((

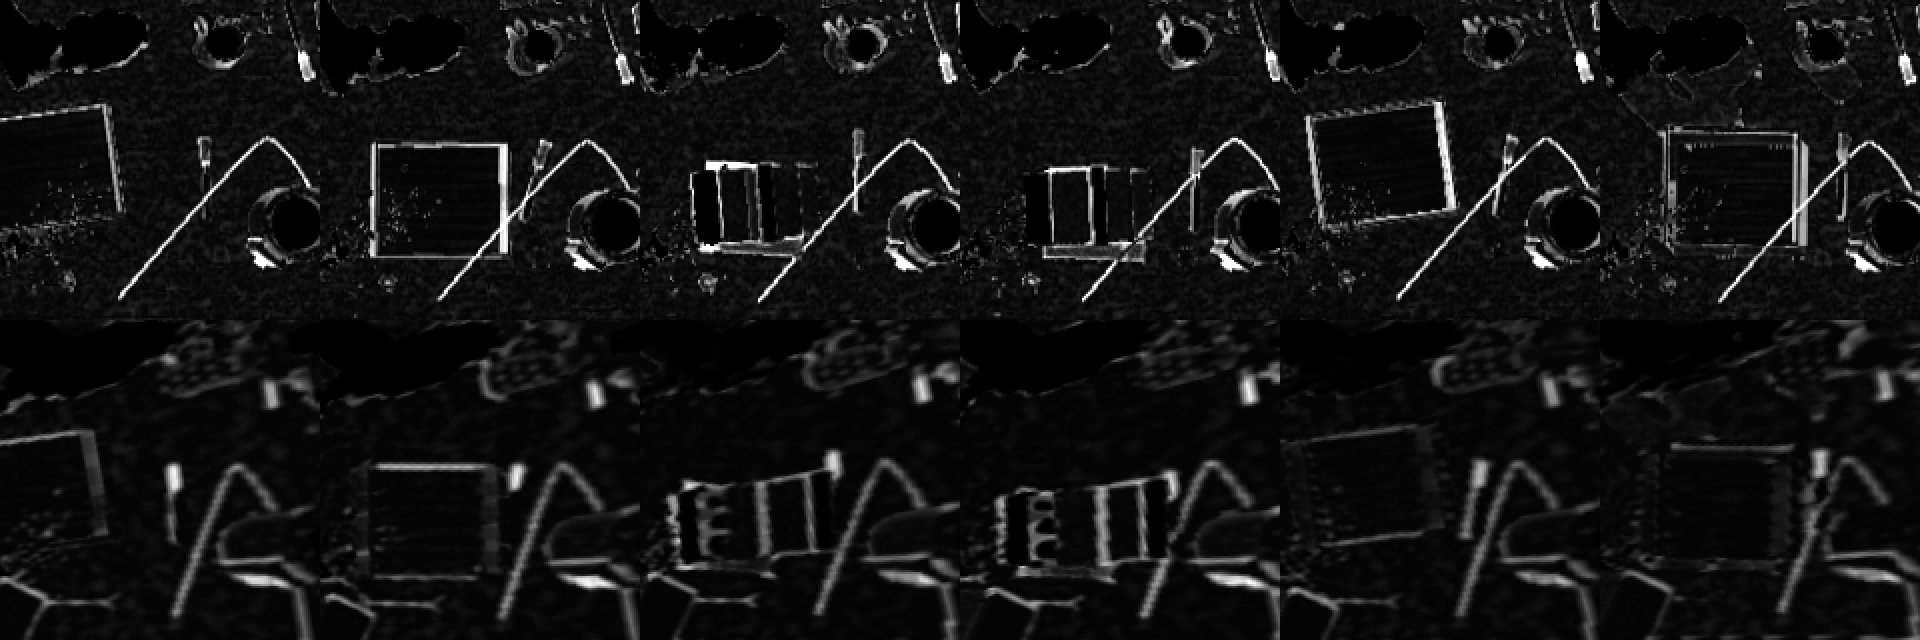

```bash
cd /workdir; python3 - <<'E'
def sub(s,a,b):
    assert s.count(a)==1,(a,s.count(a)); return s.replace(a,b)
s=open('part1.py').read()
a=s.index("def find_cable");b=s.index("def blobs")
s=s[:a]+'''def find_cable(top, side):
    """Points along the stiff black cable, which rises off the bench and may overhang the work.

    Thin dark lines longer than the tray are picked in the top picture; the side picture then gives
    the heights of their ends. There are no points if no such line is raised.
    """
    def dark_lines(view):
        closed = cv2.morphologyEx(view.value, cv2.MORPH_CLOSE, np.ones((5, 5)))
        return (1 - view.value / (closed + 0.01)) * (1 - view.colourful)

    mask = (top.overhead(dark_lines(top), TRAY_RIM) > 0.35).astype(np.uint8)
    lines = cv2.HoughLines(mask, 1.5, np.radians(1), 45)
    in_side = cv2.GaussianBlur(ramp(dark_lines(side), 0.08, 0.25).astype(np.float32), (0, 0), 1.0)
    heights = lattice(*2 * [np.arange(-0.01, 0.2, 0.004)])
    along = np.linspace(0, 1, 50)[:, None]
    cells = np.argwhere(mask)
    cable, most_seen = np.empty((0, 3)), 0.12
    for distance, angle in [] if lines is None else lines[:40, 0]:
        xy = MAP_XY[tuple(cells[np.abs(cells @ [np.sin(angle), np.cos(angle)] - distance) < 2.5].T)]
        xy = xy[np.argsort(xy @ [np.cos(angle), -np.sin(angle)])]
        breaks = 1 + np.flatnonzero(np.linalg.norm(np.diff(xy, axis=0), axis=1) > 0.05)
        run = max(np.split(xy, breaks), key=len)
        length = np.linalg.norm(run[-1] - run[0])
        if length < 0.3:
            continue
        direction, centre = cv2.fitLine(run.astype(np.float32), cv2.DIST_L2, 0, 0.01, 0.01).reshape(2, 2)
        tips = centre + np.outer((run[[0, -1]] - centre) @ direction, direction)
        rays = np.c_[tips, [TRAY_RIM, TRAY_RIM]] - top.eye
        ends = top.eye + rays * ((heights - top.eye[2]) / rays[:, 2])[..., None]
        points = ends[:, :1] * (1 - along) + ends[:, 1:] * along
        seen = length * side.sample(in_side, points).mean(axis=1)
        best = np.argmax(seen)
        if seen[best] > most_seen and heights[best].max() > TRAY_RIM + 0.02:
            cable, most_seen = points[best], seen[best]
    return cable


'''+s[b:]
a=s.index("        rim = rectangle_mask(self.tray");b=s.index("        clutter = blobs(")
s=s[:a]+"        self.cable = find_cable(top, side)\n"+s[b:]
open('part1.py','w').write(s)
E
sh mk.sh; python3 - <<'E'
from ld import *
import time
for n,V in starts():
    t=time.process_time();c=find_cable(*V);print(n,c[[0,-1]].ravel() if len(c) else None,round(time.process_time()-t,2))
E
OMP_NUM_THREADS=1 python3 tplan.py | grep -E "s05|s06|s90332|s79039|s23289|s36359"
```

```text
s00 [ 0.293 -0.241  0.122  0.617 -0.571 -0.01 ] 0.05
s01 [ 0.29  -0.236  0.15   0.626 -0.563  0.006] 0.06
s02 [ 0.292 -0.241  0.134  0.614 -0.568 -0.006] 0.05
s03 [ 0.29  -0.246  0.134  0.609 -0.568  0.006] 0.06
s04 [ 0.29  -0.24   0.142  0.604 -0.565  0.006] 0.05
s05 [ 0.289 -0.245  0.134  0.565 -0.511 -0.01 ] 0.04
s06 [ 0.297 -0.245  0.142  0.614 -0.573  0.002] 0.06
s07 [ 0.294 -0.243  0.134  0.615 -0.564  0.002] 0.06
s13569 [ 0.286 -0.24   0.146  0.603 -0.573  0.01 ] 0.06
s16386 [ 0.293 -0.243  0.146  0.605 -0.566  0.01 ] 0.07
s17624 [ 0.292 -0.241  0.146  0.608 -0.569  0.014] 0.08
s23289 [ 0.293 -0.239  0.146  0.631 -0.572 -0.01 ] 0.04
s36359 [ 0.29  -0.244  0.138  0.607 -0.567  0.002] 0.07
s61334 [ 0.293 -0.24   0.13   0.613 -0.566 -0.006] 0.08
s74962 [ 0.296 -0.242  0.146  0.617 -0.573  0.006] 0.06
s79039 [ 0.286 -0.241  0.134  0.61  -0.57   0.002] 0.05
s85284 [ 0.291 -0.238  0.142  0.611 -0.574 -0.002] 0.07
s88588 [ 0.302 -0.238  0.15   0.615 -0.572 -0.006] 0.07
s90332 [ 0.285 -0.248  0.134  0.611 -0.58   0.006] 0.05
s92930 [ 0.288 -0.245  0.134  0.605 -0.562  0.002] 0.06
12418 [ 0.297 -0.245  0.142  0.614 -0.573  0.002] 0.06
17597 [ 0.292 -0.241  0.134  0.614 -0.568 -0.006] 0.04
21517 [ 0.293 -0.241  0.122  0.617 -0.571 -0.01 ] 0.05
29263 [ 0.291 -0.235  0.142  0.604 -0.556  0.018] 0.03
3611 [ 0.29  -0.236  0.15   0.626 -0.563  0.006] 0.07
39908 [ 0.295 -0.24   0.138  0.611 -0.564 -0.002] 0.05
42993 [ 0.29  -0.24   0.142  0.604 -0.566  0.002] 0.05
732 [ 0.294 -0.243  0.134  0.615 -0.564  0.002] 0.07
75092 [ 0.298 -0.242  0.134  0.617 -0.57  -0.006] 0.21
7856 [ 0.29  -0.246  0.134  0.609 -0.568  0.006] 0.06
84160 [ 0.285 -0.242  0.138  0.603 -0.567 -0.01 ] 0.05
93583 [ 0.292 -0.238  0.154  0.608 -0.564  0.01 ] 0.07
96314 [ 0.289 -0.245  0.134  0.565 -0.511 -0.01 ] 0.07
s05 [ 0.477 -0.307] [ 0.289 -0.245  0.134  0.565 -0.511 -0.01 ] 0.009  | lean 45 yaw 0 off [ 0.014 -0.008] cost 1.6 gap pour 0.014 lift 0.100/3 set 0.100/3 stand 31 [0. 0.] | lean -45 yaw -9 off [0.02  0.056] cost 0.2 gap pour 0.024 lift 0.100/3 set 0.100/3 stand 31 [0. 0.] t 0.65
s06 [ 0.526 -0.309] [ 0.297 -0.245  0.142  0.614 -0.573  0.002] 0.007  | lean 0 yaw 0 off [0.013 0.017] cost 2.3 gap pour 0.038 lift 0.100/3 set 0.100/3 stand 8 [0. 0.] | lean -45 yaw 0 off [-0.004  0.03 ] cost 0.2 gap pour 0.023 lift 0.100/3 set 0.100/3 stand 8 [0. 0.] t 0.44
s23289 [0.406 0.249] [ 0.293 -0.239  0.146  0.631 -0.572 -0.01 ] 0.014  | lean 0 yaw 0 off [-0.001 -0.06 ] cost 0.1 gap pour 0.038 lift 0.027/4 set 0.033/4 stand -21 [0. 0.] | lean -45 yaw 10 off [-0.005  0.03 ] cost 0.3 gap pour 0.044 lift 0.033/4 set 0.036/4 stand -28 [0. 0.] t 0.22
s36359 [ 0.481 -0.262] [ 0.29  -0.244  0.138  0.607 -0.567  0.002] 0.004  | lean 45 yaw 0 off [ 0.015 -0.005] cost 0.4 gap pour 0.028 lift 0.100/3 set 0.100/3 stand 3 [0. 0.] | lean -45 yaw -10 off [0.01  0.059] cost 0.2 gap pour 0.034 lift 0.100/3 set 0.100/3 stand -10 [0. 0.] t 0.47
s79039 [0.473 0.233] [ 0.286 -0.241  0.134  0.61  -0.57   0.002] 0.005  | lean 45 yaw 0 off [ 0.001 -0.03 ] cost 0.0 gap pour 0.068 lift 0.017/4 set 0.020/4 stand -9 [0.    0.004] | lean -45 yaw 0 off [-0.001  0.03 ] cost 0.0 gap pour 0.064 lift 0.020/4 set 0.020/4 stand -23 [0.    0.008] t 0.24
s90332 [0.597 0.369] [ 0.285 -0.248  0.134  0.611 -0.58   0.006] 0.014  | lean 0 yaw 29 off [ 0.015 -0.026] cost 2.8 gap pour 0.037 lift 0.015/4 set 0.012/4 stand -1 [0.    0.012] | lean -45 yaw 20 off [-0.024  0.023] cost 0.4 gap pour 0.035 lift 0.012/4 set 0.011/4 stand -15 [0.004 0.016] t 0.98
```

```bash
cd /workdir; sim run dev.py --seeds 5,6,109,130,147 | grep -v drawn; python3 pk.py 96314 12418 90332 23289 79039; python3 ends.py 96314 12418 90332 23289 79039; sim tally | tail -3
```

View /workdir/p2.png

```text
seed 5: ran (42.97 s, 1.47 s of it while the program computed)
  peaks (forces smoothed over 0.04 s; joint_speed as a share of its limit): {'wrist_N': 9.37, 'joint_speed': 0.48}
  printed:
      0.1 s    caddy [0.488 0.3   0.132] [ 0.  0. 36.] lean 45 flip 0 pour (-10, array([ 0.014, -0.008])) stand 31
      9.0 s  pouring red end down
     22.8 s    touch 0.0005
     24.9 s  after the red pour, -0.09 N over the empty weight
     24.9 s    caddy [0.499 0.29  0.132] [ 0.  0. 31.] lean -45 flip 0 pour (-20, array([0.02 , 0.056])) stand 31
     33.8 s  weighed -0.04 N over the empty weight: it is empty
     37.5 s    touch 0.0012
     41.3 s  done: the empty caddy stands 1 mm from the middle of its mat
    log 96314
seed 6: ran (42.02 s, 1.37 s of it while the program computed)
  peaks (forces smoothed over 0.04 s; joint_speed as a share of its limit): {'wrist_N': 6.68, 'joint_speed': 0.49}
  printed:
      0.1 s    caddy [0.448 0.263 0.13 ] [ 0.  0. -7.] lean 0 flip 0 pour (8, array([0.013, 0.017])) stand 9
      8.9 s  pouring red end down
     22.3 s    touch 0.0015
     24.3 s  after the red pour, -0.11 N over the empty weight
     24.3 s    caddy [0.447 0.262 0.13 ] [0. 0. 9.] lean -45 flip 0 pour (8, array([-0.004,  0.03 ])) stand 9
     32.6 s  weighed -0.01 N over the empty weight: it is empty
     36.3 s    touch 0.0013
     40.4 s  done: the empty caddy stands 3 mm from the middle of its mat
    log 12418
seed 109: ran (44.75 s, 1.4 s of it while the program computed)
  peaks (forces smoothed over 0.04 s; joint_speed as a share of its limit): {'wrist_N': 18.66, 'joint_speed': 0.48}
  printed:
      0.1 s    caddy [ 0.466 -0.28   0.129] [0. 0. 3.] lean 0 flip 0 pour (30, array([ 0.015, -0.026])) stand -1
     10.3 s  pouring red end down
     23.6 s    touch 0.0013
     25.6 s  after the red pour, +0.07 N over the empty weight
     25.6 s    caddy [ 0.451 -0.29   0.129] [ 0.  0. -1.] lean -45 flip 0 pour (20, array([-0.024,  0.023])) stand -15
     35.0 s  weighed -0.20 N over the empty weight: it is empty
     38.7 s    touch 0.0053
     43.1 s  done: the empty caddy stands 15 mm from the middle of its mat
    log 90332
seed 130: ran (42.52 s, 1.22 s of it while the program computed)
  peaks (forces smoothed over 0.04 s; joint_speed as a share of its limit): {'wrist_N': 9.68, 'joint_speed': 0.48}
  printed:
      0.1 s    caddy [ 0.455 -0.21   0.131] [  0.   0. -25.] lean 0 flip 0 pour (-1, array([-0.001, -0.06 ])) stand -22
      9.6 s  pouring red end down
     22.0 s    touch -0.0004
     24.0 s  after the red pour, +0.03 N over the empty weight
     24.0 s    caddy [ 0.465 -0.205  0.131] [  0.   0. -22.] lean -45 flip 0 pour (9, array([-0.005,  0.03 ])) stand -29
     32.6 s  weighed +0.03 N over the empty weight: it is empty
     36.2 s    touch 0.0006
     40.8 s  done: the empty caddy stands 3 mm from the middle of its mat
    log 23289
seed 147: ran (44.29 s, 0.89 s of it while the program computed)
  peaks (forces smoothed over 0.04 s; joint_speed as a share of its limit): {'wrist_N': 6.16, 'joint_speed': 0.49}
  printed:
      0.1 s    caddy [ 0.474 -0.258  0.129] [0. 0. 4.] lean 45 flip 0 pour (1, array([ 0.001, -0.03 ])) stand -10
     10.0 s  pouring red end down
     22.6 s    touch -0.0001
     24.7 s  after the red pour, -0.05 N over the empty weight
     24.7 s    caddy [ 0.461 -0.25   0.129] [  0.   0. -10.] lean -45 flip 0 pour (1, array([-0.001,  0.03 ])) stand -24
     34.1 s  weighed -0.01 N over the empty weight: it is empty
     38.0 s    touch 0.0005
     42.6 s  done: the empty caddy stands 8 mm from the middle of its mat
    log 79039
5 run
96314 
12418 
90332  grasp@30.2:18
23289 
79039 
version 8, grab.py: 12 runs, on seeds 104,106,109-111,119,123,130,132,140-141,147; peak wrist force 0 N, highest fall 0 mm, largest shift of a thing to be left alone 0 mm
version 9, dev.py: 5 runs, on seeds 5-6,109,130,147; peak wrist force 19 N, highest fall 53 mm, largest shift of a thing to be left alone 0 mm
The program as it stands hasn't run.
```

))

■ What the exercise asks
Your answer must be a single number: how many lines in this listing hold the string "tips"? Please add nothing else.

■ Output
2